Im Skandal um die per- und polyofluorierten Chemikalien (PFAS/PFC), die schätzungsweise 1.100 Hektar Boden und 170 Millionen Kubikmeter Grundwasser in Mittelbaden verseuchen (Stand Ende 2022), ist das letzte Kapitel noch lange nicht geschrieben. Die Folgen einer der größten Umweltkatastrophen im Südwesten beschäftigen seit Jahren Gerichte, Landwirte und Behörden, die verhindern möchten, dass die giftigen Substanzen Natur und Menschen gefährden.
Akute PFC-Belastungen gibt es aber nicht nur in unserer Region: Ähnliche Probleme wurden in Bayern und Nordrhein-Westfalen festgestellt, aber auch in Ländern wie Italien, den Niederlanden, Japan und den USA. Schließlich waren die vielseitig einsetzbaren und extrem stabilen Kunststoffe in der Industrie jahrzehntelang sehr beliebt, die Fluor-Polymere unter anderem in Kosmetika, Kochgeschirr und Textilien verarbeitet hat.
Chemische Substanzen mit großen Gesundheitsrisiken
Heute weiß man, dass PFC schwere und tödliche Krankheiten verursachen können. Krebs, Schilddrüsenerkrankungen und Leberschäden sind nur einige Beispiele. Hinzu kommt, dass die Stoffe in der Natur praktisch nicht abgebaut werden und somit ewig halten. Nach einer Schätzung der schwedischen Umweltorganisaton ChemSec könnte den betroffenen Ländern durch PFC-Gifte bis 2050 ein gesamtwirtschaftlicher Schaden von etwa 130 Billionen Euro entstehen.
Das ist nicht nur eine große Bürde für die Sozialversicherungssysteme. Auch für die Versicherungswirtschaft ist die zunehmende Zahl an Schadensersatz-Forderungen wegen PFC brisant. In einer neuen Studie warnt die Landesbank Baden-Württemberg (LBBW), dass der Branche in Zukunft womöglich der teuerste Versicherungsschaden ihrer Geschichte droht.
Die LBBW vergleicht die von den langlebigen Chemikalien ausgehenden gesundheitlichen und finanziellen Risiken mit den Erkrankungen durch Asbestbelastungen im Bau oder der Autoreifen-Industrie, die seit Mitte des 20. Jahrhunderts zu einer Klageflut geführt und die Versicherer alleine in den USA mehr als 100 Milliarden Dollar gekostet haben.
„Das Risiko, dass PFAS höhere Versicherungsschäden verursacht als Asbest, scheint nicht unerheblich zu sein“, urteilt der Analyst von LBBW Research, Werner Schirmer. Ein anderer Vergleich, den der Experte in seiner Studie zieht, sind die Versicherungsschäden durch verheerende Naturkatastrophen wie den Hurrikan Katrina (2005): Nach seiner Einschätzung könnten sich die möglichen PFAS-Forderungen am Ende ähnlich hoch summieren.
Klagen wegen PFAS-Schäden könnten zunehmen
Inwiefern dadurch auch deutsche Versicherer betroffen sein könnten, lasse sich derzeit kaum vorhersagen, stellt die LBBW fest.

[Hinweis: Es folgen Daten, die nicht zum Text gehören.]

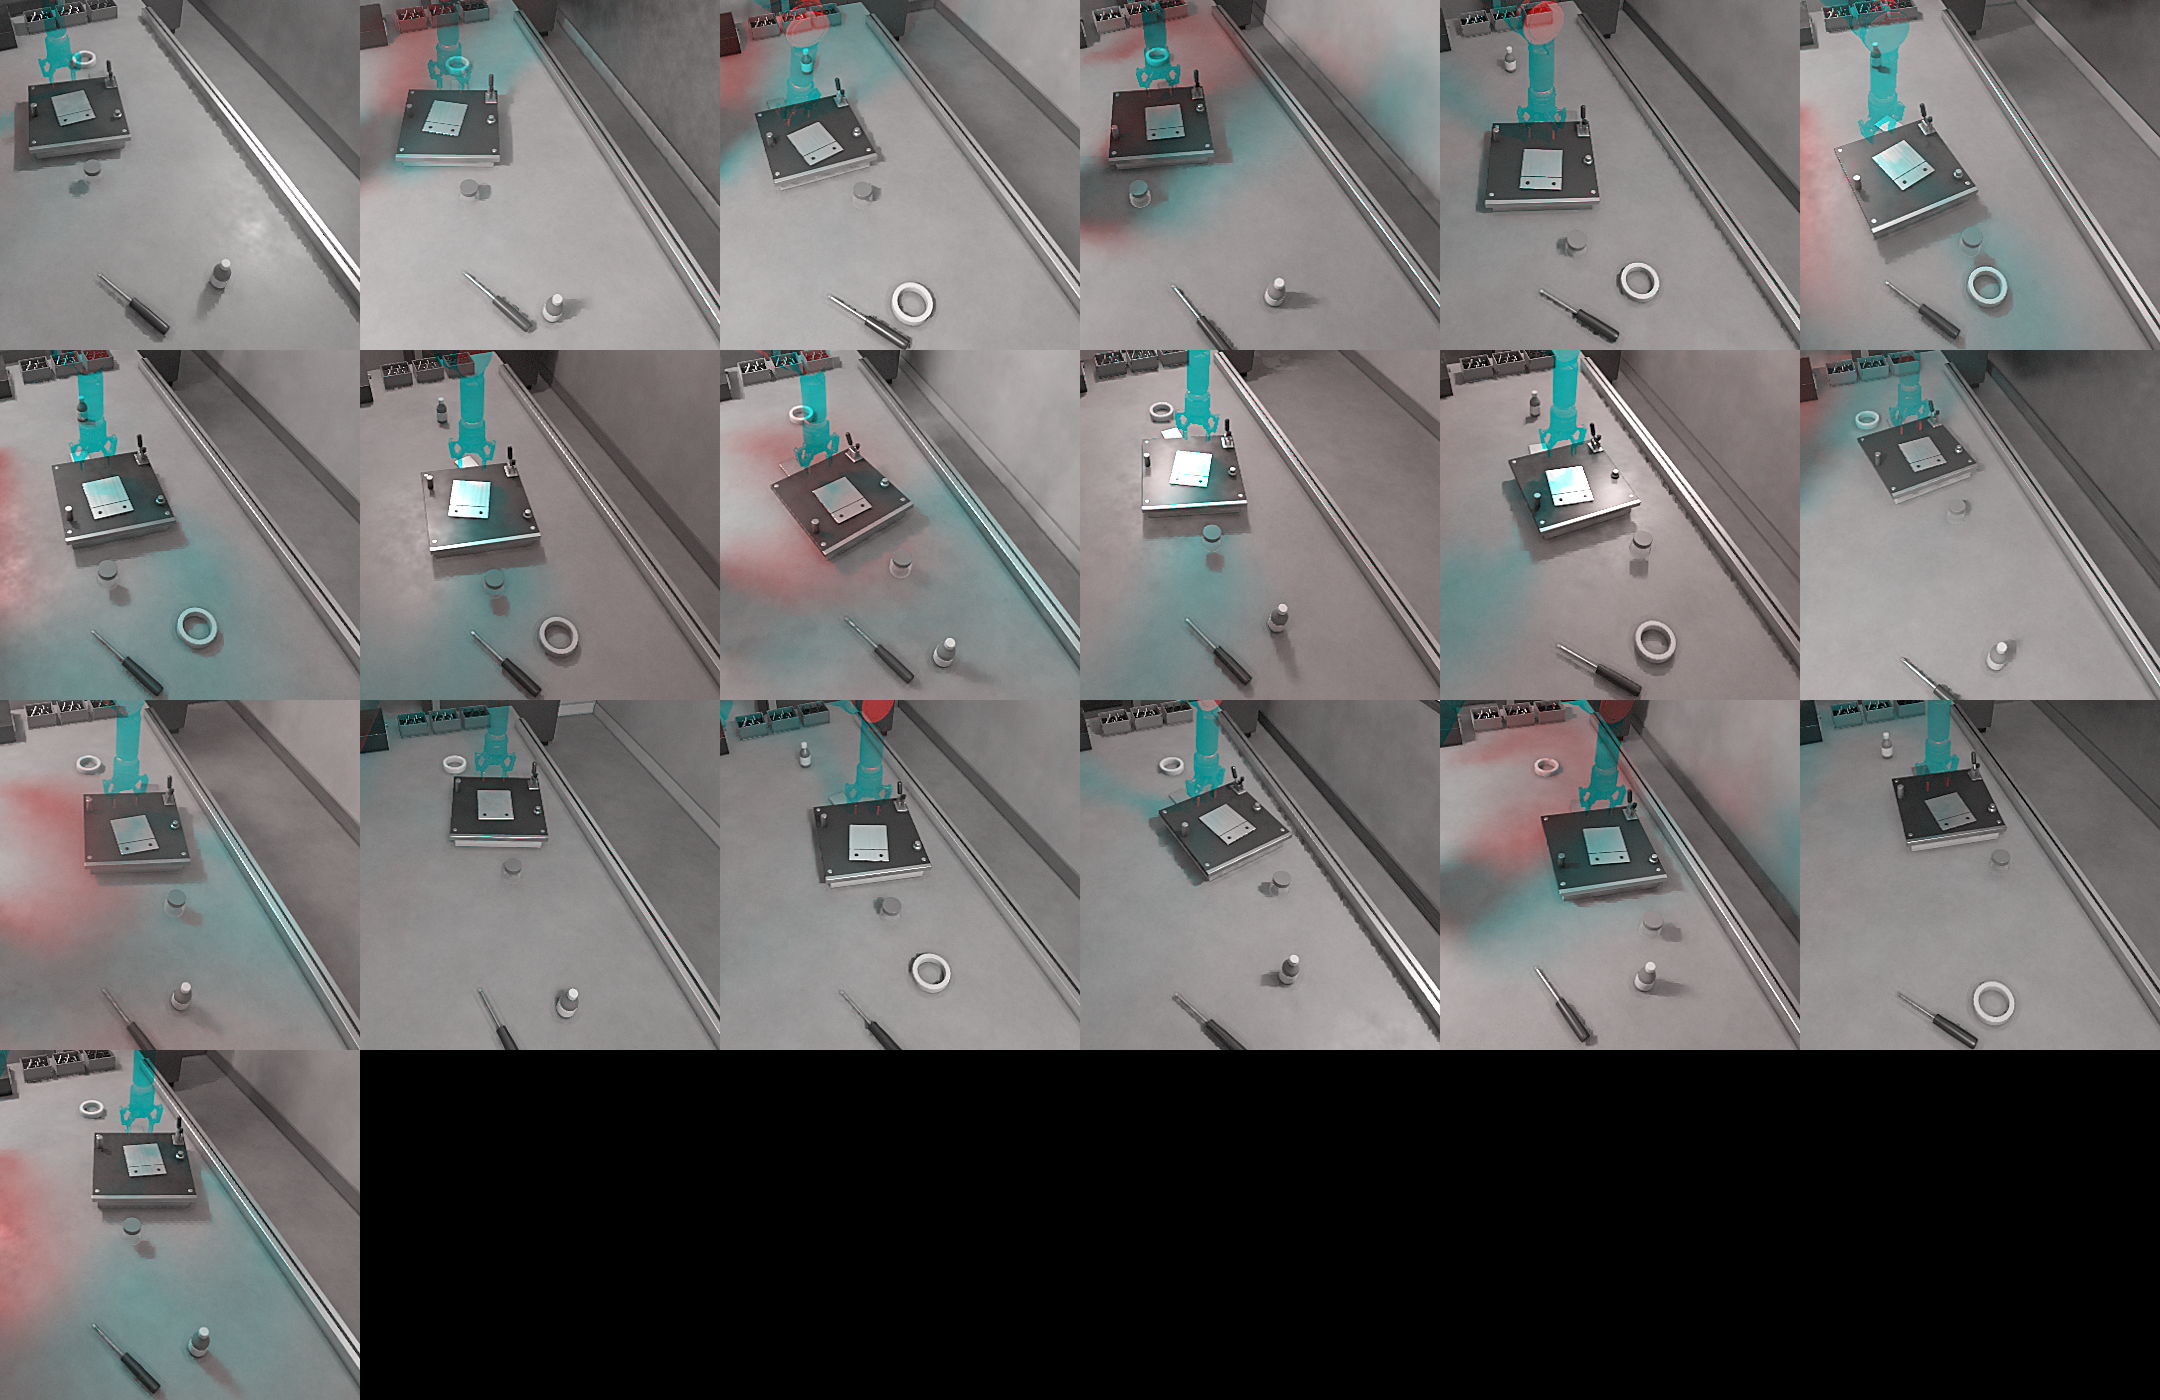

Tendenziell dürfte aber das Risiko steigen. In Europa wurden bislang nur einige wenige Klagen wegen PFAS- oder PFC-Schäden erhoben und lediglich ein größerer Fall endete mit Schadenersatzzahlungen.
2022 hat der US-Konzern 3M einen Vergleich in Höhe von 571 Millionen Euro wegen der Kontamination durch eines seiner Werke in Belgien geschlossen. Der Vergleich umfasste die Sanierungskosten, aber nicht die noch ausstehende Entschädigung der Anwohner. In Baden haben unter anderem die Stadtwerke Rastatt und die Stadt Bühl wegen der Belastung des Grundwassers mit PFAS geklagt, die Verfahren sind noch anhängig.